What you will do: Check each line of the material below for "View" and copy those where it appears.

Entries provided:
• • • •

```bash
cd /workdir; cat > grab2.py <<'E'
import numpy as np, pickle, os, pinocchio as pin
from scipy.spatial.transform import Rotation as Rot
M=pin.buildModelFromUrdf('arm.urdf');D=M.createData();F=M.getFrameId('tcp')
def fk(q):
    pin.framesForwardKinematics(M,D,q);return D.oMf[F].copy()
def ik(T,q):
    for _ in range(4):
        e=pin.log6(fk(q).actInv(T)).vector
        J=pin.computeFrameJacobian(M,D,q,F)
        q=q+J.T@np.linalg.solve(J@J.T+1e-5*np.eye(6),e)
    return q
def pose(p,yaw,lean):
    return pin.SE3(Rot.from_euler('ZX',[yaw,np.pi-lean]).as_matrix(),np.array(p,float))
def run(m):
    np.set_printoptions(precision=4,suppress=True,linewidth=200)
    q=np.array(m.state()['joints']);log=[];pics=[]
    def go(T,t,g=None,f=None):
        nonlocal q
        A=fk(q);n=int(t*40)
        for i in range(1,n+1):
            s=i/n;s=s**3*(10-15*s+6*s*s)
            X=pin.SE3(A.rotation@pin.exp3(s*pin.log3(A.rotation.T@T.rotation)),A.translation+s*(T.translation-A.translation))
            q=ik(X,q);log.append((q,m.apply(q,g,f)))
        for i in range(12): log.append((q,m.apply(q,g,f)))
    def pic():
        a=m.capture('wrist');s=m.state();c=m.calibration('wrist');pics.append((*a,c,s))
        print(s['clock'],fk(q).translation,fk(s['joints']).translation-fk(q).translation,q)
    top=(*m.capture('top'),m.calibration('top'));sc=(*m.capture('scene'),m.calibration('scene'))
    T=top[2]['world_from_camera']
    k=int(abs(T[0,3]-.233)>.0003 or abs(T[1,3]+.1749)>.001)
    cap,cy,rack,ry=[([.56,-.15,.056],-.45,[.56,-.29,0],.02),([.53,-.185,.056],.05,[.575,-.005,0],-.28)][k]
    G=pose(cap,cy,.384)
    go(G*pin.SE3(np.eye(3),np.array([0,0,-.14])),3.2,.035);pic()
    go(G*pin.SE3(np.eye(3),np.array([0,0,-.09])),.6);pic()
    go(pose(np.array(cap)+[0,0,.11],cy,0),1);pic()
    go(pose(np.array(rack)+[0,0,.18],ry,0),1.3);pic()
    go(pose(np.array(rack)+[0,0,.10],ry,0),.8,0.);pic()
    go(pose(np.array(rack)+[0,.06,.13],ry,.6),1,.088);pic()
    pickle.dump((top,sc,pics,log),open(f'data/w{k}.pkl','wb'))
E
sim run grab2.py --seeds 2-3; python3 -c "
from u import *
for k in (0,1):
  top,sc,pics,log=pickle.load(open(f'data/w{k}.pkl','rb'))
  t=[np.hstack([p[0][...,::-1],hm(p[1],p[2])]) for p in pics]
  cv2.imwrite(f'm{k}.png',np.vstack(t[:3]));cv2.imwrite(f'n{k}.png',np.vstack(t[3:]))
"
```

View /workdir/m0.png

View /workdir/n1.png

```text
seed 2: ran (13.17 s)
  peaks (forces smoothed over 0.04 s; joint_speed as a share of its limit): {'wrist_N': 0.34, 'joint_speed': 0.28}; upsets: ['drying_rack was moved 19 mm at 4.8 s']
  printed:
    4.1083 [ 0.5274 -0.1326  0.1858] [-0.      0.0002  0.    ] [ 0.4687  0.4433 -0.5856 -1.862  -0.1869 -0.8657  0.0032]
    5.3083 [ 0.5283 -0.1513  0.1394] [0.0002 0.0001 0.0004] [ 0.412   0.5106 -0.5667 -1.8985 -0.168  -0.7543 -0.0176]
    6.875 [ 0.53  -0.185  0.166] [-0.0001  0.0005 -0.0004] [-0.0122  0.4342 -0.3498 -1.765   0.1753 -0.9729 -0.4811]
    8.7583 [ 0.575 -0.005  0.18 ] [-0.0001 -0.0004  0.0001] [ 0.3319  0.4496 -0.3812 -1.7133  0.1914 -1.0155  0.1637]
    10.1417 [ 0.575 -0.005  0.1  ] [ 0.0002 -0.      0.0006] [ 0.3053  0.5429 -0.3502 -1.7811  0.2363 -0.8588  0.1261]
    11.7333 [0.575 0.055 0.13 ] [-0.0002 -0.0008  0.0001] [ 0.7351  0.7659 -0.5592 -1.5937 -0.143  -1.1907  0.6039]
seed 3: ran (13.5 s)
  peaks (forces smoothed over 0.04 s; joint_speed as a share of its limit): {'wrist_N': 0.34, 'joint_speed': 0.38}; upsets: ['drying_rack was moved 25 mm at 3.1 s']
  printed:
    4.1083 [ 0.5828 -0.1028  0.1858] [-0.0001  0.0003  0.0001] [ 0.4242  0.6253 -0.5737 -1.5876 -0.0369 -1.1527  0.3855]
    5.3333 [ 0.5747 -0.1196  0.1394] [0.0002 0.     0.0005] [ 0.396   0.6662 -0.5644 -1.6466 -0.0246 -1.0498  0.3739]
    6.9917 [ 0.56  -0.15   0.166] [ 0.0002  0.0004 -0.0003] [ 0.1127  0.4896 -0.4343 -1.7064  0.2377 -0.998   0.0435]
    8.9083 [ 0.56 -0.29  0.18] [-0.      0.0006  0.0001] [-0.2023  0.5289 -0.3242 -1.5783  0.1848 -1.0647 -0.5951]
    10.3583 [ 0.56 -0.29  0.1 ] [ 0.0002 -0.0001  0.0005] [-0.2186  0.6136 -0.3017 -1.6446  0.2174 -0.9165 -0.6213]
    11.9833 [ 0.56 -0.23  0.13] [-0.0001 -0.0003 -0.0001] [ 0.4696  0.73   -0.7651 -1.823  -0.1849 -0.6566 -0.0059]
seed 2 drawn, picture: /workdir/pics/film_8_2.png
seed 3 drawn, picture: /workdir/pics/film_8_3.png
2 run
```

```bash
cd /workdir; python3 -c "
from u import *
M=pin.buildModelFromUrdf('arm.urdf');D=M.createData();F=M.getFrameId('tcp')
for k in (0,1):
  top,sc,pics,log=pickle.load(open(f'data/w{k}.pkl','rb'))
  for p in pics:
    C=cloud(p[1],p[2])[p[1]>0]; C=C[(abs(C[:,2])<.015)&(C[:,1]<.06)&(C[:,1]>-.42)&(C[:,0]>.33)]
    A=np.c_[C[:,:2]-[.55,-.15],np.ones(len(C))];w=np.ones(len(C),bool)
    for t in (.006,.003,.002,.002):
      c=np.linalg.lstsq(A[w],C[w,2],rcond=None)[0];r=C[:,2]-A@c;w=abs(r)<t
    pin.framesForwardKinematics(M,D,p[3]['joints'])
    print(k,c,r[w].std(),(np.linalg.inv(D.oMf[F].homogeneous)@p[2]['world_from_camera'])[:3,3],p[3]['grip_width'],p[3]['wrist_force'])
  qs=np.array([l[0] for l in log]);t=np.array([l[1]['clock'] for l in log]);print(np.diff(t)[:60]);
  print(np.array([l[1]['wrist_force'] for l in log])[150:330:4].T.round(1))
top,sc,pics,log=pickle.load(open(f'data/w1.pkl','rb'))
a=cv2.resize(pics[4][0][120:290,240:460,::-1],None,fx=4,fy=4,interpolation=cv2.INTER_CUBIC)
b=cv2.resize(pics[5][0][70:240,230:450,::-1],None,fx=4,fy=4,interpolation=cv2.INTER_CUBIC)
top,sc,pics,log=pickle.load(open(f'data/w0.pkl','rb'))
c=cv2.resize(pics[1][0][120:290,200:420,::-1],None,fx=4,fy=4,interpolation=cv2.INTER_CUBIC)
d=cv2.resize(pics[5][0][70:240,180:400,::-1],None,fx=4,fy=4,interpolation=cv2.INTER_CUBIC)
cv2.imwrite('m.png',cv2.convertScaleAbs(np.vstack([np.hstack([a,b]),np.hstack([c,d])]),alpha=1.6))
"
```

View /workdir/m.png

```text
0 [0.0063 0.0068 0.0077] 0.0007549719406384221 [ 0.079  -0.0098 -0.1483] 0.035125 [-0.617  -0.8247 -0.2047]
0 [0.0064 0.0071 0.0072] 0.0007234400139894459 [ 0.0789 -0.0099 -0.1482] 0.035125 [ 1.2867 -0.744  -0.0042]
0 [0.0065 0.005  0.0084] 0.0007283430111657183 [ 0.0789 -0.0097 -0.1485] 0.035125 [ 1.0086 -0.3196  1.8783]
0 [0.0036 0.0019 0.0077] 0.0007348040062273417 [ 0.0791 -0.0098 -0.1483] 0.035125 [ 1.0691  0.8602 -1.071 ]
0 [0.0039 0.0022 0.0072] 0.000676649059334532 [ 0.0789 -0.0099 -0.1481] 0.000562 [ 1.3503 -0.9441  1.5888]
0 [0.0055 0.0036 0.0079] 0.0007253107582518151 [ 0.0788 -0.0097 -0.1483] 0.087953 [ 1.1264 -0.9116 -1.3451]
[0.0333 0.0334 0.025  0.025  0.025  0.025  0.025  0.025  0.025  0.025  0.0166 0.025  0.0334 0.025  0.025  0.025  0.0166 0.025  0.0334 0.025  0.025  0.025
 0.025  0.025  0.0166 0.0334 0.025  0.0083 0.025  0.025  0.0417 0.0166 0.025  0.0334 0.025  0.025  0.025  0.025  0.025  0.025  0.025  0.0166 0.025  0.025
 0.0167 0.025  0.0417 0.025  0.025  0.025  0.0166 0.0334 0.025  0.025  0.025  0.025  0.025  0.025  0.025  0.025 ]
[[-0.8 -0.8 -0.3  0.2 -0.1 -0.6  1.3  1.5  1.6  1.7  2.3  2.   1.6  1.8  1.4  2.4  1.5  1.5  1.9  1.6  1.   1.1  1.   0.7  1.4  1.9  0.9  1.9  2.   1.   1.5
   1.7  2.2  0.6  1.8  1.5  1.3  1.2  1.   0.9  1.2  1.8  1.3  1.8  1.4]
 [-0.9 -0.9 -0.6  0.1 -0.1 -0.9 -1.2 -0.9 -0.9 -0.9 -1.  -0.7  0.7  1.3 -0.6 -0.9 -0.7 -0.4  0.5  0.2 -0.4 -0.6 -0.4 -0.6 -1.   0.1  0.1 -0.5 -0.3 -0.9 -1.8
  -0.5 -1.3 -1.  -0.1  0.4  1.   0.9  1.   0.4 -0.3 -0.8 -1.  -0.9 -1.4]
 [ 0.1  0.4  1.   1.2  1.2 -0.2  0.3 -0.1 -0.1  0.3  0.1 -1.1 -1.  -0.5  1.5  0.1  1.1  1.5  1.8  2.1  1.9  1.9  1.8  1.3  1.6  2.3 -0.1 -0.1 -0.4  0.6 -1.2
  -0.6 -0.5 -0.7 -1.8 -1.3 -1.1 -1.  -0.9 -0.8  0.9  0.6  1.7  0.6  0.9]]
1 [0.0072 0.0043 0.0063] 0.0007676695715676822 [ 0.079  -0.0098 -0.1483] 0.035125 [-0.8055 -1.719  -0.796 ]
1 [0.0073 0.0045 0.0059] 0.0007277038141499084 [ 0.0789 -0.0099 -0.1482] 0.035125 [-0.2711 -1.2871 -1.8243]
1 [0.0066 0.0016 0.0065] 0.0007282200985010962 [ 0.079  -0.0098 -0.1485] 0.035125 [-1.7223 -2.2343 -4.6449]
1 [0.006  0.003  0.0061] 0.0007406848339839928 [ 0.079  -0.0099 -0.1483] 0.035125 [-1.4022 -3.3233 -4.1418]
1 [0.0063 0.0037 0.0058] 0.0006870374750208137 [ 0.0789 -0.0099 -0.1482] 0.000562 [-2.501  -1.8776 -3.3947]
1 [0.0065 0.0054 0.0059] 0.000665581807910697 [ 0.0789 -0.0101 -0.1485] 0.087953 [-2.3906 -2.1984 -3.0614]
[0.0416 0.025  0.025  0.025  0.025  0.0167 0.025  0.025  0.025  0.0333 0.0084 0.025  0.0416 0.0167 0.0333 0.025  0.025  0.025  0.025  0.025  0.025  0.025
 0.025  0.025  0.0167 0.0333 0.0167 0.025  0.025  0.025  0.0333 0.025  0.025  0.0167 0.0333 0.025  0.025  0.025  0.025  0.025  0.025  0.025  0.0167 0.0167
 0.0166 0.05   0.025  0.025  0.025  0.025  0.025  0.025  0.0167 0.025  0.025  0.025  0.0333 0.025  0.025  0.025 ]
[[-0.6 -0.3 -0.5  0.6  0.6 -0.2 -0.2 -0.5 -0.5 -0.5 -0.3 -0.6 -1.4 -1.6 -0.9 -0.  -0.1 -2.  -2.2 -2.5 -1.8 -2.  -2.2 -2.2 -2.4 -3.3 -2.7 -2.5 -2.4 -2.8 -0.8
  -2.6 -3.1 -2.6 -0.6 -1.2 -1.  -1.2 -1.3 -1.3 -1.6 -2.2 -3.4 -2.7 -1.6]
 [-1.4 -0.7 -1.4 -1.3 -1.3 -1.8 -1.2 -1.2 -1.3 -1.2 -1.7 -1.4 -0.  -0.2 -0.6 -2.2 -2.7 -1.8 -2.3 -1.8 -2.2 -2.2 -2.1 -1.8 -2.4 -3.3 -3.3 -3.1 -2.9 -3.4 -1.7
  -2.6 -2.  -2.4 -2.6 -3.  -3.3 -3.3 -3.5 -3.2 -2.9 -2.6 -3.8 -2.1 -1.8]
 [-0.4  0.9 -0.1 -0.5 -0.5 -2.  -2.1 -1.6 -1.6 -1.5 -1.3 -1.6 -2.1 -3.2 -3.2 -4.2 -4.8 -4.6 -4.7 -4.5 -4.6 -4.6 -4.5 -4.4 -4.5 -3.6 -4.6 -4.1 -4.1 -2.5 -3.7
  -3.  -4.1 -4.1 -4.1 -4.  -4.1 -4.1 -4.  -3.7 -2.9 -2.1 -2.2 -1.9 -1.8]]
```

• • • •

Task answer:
View /workdir/m0.png
View /workdir/n1.png
View /workdir/m.png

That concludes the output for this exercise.